As the example of Coca Cola’s ‘Myth Busting’ campaign shows (box 2), complaints to regulatory agencies can have a significant impact on the behaviour and practices of some marketers. However, even unsuccessful complaints offer some benefit, insofar as they highlight the limits of current regulatory or self-regulatory approaches and where regulatory reform is required. For example, in 2009 the Alcohol Policy Coalition complained that the labelling and promotion of a beer product contravened the provisions of the Alcohol Beverages Advertising Code (ABAC) by failing to present a responsible approach to the consumption of alcohol beverages, and that the marketing (including the labelling of the product) constituted ‘offensive behaviour’ within the meaning of the ABAC Code. Although the ABAC Panel upheld the complaint in relation to the marketing of the beer (in particular, website material), it dismissed the complaint in relation to the labelling of the product on the basis that the ABAC scheme did not at that time cover product labels and packaging – even though the content of the label was identical to the website content deemed immature, irresponsible and offensive under the ABAC Code. This determination highlighted the narrow focus and inconsistency characteristic of industry self-regulatory codes. 

Conclusion

The law can be responsible for creating an environment that encourages the misuse of alcohol and unhealthy diet.  For example, the laws governing alcohol tax are inconsistent, and give little recognition to the increasing affordability of alcohol and potential for harm.16 Equally, they can be used to provide the legal framework in which to empower people and reverse trends which gear our environment towards unhealthy behaviours.17

As a tool to foster healthy choices, the law can be used to alter the environment in which choices are made – for example, by restricting exposure of children and young people to alcohol and unhealthy food advertising, or to ensure that existing laws and policies are enforced, to the benefit of public health.
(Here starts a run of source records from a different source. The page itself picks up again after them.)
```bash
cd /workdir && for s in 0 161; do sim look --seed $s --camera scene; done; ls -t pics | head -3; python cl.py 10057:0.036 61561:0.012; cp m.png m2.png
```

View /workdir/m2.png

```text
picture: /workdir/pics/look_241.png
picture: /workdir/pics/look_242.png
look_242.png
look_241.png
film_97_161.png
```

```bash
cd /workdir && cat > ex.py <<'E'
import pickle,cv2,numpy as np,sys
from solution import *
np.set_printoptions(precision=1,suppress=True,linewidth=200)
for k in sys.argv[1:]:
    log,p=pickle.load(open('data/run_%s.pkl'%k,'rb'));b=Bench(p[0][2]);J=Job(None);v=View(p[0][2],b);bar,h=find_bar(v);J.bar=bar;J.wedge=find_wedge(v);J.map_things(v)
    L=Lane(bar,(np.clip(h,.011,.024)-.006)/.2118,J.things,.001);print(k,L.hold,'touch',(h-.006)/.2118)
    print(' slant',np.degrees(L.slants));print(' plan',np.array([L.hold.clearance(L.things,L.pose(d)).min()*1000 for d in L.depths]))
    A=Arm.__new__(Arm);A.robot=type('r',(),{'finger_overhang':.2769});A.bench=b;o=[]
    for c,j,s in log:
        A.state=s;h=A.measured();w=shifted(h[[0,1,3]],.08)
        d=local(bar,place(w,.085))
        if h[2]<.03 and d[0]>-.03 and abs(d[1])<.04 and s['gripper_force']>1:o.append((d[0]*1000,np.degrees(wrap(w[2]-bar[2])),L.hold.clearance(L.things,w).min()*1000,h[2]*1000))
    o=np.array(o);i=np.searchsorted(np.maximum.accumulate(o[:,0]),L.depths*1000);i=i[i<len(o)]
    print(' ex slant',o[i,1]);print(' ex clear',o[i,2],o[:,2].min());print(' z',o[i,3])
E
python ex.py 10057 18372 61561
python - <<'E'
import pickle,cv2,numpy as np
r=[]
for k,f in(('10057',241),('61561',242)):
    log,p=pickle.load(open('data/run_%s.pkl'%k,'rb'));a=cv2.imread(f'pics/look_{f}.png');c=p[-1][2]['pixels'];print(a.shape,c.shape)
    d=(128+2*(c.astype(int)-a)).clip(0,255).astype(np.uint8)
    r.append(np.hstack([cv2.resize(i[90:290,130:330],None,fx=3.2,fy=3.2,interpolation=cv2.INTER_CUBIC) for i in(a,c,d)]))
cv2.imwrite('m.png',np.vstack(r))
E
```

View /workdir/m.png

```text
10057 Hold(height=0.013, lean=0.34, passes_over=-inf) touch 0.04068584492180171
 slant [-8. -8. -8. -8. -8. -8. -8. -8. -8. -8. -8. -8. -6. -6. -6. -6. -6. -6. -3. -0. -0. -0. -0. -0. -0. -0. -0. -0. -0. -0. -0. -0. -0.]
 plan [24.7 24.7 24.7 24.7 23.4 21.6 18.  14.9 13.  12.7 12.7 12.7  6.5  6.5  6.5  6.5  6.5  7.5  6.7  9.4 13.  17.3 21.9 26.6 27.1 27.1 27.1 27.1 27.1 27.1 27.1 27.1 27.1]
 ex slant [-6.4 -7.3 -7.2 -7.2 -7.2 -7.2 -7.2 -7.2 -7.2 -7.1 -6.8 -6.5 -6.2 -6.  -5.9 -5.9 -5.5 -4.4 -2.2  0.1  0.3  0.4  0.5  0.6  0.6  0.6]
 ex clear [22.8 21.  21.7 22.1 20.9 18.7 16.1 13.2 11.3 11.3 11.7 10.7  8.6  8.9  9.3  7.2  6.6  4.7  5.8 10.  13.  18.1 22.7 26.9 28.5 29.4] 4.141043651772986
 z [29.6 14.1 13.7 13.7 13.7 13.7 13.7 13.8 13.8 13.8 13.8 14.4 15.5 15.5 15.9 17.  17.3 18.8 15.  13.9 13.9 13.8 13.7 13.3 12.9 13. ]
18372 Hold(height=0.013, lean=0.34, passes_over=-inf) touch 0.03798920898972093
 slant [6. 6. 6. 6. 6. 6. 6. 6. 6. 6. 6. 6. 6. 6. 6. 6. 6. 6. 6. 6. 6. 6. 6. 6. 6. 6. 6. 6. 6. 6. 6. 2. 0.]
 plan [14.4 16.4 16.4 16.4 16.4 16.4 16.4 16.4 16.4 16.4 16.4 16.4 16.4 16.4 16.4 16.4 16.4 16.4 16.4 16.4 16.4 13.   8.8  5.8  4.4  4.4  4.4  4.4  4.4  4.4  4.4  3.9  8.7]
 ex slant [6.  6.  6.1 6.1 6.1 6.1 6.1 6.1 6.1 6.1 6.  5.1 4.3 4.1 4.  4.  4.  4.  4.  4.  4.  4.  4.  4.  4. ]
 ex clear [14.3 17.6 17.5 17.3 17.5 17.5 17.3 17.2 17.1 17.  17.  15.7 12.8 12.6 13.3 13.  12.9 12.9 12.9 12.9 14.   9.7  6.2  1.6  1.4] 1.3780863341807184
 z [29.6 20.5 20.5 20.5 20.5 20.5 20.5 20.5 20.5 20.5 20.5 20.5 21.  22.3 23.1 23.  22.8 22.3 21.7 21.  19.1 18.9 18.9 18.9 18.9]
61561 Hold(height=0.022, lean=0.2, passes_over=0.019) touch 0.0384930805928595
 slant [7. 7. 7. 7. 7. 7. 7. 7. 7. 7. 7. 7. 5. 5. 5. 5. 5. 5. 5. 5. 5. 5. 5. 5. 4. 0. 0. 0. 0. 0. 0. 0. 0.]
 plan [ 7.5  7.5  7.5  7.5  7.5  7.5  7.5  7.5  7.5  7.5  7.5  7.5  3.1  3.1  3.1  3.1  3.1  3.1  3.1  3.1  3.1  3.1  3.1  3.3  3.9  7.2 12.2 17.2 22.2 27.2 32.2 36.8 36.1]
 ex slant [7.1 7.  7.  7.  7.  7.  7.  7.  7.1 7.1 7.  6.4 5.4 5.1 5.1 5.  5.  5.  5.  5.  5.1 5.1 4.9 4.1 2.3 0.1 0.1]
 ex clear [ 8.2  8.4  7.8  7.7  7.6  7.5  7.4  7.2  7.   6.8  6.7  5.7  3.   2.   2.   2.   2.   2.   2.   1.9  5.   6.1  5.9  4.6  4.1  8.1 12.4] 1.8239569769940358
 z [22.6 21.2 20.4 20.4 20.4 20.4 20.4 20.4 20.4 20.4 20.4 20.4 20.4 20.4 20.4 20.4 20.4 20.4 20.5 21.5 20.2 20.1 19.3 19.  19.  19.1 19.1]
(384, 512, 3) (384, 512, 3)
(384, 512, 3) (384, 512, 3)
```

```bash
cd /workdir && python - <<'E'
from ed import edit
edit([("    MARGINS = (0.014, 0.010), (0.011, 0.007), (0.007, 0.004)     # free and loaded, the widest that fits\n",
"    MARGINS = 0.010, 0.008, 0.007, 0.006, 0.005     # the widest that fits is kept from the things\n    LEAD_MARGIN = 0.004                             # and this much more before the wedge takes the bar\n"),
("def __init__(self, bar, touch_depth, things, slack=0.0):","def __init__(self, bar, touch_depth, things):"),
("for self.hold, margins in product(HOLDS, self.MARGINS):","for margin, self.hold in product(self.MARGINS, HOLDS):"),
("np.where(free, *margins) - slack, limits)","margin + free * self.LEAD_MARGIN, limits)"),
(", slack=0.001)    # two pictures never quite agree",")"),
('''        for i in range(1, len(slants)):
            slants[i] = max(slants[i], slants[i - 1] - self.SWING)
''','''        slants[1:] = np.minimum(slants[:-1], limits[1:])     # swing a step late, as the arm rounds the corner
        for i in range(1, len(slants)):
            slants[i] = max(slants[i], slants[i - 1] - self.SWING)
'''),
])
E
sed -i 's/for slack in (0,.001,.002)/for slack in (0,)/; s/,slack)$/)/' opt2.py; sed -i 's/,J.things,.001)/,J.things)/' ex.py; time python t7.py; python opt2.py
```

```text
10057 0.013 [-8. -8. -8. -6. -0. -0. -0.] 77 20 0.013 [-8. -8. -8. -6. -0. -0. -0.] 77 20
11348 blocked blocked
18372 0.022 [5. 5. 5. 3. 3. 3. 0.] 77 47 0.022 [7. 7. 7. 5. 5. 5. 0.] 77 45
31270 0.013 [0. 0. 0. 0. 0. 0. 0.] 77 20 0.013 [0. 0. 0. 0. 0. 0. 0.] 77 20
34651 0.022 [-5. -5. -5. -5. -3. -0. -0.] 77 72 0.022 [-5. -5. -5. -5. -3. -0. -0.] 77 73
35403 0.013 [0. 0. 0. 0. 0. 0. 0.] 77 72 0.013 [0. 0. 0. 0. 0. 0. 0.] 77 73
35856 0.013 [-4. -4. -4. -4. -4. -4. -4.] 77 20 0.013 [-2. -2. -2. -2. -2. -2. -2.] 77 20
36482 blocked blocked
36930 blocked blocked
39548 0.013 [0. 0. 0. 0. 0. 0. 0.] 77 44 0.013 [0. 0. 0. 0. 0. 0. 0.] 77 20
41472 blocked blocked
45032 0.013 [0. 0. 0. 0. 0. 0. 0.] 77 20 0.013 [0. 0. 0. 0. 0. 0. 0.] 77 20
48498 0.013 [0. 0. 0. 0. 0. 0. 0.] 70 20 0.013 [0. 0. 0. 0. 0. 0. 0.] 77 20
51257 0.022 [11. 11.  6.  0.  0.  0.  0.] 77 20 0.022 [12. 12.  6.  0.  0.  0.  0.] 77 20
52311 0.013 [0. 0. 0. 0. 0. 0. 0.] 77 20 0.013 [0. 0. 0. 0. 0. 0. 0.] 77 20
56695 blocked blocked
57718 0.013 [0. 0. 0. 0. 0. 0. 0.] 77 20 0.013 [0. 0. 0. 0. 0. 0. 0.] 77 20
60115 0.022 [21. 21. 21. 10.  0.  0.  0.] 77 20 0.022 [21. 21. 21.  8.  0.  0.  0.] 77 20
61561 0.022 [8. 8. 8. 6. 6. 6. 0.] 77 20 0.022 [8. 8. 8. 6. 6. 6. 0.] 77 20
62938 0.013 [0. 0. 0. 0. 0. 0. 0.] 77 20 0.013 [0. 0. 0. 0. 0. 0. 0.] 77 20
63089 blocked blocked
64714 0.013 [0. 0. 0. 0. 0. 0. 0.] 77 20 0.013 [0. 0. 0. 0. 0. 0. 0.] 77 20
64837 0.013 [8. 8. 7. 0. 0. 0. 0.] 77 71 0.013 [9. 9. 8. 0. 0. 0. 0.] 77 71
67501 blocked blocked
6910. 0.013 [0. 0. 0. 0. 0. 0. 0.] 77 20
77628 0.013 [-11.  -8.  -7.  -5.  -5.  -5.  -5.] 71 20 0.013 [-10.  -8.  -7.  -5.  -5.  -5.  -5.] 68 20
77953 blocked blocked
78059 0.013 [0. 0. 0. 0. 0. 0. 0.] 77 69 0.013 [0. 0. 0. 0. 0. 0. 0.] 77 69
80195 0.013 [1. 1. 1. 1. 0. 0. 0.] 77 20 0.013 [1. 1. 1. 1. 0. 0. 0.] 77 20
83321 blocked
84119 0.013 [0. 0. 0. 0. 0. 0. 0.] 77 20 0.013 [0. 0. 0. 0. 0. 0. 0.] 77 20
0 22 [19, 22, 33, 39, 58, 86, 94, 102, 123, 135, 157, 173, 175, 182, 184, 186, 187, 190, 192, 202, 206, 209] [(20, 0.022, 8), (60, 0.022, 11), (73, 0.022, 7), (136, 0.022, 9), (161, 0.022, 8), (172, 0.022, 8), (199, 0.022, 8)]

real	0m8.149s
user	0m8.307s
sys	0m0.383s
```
Legislation is sovereign, and as such, the best legal interventions for public health are to be found in reform of existing laws, or the introduction of new laws that will be effective at altering the environment to discourage unhealthy or harmful choices, and make healthy choices easier choices.

However, in lieu of large scale legislative reform, important changes can also be achieved by working within the existing legal and regulatory framework, and by ensuring that laws and policies that do exist are wielded with a view to protecting public health.